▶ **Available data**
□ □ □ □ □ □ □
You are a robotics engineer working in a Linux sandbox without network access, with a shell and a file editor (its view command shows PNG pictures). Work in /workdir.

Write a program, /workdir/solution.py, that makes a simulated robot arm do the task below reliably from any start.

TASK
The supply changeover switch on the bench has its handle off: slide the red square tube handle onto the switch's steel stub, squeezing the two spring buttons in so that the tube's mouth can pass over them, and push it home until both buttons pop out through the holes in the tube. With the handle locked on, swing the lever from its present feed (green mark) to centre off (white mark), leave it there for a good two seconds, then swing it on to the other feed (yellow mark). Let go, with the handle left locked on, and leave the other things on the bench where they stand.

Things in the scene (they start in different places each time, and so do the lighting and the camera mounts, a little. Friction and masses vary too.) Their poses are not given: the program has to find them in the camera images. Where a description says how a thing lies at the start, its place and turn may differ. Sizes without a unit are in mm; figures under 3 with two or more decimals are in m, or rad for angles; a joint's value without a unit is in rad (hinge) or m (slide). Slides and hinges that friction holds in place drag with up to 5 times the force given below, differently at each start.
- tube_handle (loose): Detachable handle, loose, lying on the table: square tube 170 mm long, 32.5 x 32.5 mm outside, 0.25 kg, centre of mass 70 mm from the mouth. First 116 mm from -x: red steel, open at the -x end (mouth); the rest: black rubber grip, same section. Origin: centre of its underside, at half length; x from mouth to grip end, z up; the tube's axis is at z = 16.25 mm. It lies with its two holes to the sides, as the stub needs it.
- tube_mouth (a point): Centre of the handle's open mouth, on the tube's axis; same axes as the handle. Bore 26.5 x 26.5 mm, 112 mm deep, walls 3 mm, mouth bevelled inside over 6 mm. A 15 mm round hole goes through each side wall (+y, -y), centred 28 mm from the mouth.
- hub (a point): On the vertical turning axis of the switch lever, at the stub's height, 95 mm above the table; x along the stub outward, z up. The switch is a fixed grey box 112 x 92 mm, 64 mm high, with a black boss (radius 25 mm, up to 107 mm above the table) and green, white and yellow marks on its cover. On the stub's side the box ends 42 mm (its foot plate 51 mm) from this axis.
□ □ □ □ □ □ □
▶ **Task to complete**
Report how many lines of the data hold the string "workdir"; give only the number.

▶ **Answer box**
2